Gut-liver axis in diabetes: Mechanisms and therapeutic opportunities

Table 1 Key mediators of the gut-liver axis relevant to diabetes and insulin resistance

Mediator	Mechanism of action	Clinical relevance in T2D	Ref.
Pro-inflammatory cytokines (IL-6, TNF-α, IL-1β)	Impair insulin signaling via IRS-1 inhibition; Activate hepatic inflammation through NF-κB/JNK pathways	Elevated in T2D, targets for anti-inflammatory therapies	Lara-Guzmán et al[48]; Rodrigues et al[49]; Liu et al[50]; D'Alessandris et al[51]
Lipopolysaccharides (LPS) and TLR4-JNK-NF-κB pathway	Trigger hepatic inflammation and insulin resistance following microbial translocation	LPS-driven endotoxemia links dysbiosis to metabolic dysfunction	Li and Wu[58]; Li et al[59]; Li et al[60]; Tanti and Jager[61]; Li et al[62]

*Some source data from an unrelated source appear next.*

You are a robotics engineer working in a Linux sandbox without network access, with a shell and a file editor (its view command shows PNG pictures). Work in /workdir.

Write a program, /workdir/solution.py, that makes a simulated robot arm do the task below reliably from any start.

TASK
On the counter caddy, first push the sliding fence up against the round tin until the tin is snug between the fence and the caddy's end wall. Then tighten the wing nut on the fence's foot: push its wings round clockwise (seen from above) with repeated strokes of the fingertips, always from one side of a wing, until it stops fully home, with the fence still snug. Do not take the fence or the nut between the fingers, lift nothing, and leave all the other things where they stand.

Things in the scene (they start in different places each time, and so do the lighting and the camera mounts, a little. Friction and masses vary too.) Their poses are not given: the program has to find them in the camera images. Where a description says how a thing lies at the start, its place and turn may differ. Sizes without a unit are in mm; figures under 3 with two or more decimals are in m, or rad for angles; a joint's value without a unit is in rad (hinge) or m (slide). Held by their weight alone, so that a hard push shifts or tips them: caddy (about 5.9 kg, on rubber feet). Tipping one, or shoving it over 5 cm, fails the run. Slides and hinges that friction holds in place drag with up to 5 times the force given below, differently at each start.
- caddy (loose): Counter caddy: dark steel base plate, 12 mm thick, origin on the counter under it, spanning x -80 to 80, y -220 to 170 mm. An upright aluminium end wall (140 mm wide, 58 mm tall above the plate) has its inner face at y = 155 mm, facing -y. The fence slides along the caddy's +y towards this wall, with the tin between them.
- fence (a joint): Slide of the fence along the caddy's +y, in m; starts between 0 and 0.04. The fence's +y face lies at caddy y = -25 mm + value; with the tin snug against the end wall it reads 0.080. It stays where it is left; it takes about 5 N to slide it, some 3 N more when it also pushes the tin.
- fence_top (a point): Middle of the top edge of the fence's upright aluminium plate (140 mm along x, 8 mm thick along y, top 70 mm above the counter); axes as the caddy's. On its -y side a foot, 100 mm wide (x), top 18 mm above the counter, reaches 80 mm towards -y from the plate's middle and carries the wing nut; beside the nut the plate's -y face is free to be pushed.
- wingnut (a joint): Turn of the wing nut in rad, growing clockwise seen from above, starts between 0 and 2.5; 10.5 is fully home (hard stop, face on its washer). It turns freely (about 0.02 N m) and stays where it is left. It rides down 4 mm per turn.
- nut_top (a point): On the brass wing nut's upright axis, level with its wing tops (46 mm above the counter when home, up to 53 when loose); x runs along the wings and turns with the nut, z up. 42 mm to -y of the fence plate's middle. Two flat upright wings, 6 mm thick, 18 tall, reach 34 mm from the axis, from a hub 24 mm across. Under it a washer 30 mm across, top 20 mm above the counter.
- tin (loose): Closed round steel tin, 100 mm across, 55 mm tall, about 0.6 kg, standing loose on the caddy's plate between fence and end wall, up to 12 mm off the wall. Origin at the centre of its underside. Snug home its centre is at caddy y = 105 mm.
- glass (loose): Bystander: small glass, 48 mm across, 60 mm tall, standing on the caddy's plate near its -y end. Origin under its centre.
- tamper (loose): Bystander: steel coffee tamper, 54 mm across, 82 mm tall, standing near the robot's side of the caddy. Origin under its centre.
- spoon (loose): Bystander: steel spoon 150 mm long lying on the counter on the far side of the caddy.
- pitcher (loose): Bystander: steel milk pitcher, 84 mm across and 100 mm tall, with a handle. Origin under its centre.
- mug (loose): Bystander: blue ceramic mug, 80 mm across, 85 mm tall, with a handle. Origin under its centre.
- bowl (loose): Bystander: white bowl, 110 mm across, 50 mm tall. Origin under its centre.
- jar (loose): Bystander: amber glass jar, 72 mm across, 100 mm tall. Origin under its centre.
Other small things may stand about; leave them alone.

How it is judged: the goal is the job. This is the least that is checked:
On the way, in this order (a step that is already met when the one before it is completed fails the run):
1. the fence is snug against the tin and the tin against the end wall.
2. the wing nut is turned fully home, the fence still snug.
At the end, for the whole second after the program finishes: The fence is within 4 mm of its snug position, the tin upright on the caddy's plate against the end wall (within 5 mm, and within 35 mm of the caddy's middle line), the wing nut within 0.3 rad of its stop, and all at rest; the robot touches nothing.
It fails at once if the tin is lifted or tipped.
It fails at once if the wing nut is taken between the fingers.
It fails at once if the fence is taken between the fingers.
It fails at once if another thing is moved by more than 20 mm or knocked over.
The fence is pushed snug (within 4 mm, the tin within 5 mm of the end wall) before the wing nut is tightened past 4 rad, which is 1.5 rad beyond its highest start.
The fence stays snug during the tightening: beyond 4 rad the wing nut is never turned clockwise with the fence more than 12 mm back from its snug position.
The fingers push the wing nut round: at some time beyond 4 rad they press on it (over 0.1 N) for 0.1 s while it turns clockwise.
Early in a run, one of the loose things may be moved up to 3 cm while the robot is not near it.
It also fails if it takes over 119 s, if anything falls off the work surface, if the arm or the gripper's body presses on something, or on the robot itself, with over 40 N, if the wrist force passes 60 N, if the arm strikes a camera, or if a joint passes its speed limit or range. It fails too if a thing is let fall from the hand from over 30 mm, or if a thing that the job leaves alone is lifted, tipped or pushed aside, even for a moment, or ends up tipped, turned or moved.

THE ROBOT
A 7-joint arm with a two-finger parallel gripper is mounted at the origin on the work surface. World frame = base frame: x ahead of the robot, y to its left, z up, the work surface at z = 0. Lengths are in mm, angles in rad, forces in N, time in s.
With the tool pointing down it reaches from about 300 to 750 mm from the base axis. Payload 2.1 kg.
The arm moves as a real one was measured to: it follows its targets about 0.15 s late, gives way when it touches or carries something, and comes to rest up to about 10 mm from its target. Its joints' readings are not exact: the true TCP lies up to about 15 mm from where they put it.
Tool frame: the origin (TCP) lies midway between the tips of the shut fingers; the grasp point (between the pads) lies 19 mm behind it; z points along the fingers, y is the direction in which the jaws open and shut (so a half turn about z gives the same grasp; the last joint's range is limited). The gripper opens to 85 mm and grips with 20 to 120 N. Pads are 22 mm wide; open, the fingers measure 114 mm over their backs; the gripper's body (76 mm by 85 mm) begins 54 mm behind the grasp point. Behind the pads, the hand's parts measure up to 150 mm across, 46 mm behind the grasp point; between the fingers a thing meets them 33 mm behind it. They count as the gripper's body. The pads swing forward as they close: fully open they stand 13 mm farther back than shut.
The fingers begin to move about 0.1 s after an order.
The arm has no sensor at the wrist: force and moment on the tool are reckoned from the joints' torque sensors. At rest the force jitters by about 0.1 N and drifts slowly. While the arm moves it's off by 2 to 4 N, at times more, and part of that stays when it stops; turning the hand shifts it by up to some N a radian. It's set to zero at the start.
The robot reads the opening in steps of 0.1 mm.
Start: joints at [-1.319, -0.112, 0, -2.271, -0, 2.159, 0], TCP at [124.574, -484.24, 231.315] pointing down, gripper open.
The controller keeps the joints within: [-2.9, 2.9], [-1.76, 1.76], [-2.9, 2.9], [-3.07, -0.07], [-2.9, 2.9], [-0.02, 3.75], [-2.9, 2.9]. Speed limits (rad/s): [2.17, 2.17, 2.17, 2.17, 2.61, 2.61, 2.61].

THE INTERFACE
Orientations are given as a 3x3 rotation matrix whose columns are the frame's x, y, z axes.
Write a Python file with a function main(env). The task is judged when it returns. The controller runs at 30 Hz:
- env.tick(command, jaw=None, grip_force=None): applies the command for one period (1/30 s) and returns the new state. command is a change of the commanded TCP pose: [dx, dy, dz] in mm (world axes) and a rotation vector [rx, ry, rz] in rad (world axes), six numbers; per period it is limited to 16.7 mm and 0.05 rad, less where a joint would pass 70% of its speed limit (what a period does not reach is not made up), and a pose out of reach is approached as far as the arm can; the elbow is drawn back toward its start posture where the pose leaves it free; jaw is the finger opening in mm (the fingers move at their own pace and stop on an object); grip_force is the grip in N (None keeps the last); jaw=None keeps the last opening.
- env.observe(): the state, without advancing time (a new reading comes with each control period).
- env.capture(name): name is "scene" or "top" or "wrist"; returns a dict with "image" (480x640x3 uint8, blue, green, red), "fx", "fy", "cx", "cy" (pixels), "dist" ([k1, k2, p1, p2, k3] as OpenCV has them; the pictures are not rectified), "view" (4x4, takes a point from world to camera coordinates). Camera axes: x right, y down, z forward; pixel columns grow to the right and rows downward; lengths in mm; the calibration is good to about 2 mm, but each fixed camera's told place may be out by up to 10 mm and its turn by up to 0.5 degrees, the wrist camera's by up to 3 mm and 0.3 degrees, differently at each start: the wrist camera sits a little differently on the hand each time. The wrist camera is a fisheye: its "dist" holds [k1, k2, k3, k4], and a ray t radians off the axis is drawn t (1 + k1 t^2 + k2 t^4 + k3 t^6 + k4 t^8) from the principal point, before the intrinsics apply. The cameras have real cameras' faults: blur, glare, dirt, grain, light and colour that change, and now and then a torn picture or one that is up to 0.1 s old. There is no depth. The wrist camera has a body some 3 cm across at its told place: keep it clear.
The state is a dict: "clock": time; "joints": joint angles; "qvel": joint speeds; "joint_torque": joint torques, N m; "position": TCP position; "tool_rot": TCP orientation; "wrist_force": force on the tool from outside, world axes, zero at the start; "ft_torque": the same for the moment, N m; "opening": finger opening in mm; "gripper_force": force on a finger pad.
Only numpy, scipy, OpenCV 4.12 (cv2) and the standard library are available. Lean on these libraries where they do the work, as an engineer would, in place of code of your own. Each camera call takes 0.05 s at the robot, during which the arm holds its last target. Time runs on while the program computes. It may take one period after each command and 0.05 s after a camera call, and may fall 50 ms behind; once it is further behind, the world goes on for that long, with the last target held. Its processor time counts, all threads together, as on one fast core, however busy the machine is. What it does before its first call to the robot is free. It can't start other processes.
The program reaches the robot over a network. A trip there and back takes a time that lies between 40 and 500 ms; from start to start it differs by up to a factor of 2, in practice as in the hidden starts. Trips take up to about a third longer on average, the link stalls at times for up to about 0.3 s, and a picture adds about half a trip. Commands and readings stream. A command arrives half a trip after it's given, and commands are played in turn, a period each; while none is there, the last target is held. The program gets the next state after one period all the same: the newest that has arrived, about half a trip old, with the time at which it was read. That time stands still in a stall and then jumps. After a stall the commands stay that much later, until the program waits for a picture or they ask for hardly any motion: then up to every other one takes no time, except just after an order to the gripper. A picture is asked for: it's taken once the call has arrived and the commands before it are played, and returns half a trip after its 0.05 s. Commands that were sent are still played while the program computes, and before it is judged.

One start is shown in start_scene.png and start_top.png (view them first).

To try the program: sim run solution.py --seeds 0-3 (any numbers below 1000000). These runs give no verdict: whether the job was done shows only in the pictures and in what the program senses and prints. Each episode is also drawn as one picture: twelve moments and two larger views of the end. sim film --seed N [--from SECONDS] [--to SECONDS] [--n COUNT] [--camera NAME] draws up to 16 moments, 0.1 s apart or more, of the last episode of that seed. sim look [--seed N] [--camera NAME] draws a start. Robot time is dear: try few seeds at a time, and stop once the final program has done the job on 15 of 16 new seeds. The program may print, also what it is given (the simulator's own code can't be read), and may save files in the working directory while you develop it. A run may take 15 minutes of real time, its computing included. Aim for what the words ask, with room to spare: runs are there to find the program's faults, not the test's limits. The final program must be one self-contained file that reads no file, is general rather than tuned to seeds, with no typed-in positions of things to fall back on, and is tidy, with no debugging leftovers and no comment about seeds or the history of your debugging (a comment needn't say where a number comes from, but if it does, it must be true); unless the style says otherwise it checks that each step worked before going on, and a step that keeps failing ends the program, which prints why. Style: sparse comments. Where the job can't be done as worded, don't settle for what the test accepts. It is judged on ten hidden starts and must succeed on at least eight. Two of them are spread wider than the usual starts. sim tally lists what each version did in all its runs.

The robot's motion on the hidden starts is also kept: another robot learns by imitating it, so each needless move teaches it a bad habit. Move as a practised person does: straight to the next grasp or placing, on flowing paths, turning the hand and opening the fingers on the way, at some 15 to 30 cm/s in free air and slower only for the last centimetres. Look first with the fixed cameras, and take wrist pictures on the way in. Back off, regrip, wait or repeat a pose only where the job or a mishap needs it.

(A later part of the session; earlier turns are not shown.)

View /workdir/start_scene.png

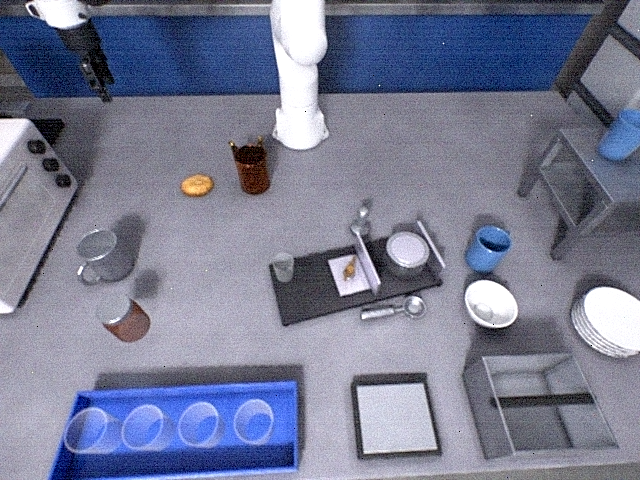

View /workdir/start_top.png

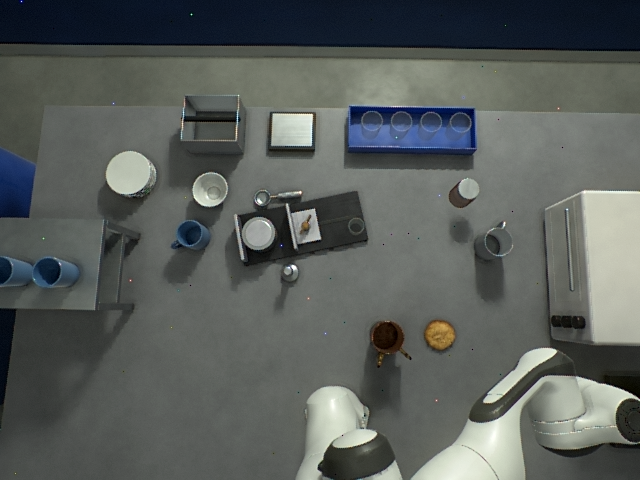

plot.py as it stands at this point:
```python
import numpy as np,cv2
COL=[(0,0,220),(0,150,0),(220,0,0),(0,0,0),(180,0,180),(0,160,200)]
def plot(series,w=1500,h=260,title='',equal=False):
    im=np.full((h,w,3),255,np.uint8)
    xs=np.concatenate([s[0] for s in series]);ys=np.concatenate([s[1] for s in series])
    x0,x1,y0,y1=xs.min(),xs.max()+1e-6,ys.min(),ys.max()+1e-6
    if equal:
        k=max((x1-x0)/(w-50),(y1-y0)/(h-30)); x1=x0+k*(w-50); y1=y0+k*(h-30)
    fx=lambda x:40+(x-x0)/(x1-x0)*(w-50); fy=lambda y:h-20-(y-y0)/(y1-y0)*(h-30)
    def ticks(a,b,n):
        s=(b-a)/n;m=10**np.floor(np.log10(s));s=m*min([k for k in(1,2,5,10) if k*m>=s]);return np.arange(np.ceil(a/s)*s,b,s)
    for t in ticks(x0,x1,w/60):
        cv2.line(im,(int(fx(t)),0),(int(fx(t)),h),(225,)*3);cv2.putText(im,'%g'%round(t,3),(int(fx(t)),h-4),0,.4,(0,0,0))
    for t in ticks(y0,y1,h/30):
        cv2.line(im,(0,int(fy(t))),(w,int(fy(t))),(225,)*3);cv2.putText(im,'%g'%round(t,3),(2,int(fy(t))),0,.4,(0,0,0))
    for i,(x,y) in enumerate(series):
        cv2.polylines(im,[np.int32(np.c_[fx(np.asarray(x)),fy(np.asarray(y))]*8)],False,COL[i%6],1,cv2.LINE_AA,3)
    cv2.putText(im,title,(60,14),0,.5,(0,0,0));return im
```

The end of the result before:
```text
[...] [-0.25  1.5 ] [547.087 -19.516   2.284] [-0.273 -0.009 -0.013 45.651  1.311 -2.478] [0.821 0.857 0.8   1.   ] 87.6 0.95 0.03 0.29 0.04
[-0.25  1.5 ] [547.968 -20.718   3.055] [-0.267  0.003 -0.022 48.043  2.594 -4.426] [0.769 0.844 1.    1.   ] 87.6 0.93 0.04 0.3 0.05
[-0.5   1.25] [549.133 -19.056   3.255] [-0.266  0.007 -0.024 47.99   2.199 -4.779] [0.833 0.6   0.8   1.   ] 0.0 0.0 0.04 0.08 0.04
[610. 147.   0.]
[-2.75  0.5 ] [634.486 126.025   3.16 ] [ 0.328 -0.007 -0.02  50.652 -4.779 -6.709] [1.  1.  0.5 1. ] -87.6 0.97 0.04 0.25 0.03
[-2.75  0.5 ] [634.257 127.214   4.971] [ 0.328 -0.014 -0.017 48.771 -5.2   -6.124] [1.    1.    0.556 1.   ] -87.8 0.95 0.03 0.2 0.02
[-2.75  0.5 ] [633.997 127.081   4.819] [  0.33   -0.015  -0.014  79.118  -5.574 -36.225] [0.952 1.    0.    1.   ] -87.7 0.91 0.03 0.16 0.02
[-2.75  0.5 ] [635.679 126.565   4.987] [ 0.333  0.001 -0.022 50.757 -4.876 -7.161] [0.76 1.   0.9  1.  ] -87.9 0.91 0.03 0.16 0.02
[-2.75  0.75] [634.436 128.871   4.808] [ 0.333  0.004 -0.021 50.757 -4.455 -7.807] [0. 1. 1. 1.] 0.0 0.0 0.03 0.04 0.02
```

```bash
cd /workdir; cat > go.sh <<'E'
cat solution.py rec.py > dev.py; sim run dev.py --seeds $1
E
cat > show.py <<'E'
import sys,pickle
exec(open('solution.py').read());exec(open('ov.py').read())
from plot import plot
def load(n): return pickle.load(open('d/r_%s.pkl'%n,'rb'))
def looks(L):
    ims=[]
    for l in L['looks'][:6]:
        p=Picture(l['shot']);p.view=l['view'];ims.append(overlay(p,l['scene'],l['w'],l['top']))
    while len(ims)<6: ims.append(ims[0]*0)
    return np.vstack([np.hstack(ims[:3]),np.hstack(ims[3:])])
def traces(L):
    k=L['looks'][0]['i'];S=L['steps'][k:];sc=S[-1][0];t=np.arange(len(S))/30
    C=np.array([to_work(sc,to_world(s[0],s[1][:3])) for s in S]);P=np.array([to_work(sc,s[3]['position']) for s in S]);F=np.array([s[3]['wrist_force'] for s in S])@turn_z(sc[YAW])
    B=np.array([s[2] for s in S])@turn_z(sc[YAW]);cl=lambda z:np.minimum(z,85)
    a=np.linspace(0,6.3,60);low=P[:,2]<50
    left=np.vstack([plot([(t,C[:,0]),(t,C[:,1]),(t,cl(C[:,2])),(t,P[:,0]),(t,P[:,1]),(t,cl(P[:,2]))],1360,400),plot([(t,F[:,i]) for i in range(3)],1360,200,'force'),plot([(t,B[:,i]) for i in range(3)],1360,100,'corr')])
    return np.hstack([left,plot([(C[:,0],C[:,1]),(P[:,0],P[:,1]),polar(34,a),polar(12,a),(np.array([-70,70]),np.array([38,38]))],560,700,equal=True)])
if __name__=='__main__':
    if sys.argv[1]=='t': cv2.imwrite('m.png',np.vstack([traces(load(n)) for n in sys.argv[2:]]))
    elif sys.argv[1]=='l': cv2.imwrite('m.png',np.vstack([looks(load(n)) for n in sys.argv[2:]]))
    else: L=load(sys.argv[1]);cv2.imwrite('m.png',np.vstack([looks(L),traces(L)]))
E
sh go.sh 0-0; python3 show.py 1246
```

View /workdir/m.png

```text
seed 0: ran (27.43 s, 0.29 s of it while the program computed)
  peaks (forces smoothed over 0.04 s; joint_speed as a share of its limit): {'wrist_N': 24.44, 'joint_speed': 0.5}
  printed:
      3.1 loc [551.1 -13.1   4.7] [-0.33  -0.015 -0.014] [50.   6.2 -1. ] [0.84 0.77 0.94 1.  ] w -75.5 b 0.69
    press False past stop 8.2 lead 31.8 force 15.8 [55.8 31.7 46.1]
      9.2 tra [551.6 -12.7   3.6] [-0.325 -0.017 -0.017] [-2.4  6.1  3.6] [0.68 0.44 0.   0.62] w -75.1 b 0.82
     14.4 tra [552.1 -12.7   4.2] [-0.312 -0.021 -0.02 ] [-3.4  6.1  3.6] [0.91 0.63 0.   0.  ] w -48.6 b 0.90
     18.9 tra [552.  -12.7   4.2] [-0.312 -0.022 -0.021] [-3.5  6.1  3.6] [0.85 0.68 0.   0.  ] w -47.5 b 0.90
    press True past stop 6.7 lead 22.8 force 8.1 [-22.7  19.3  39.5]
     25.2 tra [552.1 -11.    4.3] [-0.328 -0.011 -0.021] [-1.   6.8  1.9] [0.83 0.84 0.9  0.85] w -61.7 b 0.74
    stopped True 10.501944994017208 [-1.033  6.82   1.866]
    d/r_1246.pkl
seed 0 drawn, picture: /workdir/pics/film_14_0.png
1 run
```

FXR and TGR5 receptors	Regulate bile acid metabolism, inhibit gluconeogenesis, promote GLP-1 secretion, and suppress inflammation	Dysregulated in T2D; Therapeutic targets (e.g., FXR agonists)	Grüner and Mattner[39]; Kumari et al[43]; Bertolini et al[64]; Evangelakos et al[65]
Loss of SCFA-producing bacteria (e.g., Faecalibacterium prausnitzii)	Reduces gut barrier integrity, lowers SCFA and GLP-1 production, enhances intestinal permeability	Restoration improves insulin sensitivity and gut-liver communication	Garcia-Gutierrez et al[66]; He et al[67]; Verhoog et al[68]; Moran-Ramos et al[69]

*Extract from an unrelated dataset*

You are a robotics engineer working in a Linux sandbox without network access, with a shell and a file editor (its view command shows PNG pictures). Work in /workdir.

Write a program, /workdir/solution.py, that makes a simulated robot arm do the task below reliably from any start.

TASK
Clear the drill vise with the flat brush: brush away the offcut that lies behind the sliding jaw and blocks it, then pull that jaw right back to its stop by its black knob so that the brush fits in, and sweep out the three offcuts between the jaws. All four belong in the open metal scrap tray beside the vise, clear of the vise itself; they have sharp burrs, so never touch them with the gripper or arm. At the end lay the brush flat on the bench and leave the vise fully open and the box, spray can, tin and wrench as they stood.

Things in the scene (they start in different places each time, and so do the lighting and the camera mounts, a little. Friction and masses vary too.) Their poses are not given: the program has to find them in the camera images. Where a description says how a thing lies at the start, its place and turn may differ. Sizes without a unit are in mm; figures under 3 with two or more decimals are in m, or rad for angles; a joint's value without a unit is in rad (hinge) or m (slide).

Expansion of pathobionts (e.g., Prevotella copri)	Elevates LPS and BCAA production; activates mTOR-S6K1 pathway impairing insulin signaling	Associated with metabolic endotoxemia, systemic inflammation, and worsened glucose control	Murugesan et al[8]; Leite et al[70]; Gong et al[72]
Microbial metabolites (imidazole propionate, IPA, H2S, succinate, EE, PAGln)	Modulate insulin signaling, oxidative stress, hepatic lipotoxicity, and inflammatory cascades	Emerging biomarkers and therapeutic targets for metabolic dysfunction	Zeng et al[80]; Koh et al[81]; Koh et al[82]; Cussotto et al[83]; Yang et al[84]; Munteanu et al[85]; Huang et al[86]; Xue et al[87]; Chen et al[88]; Drda and Smith[89]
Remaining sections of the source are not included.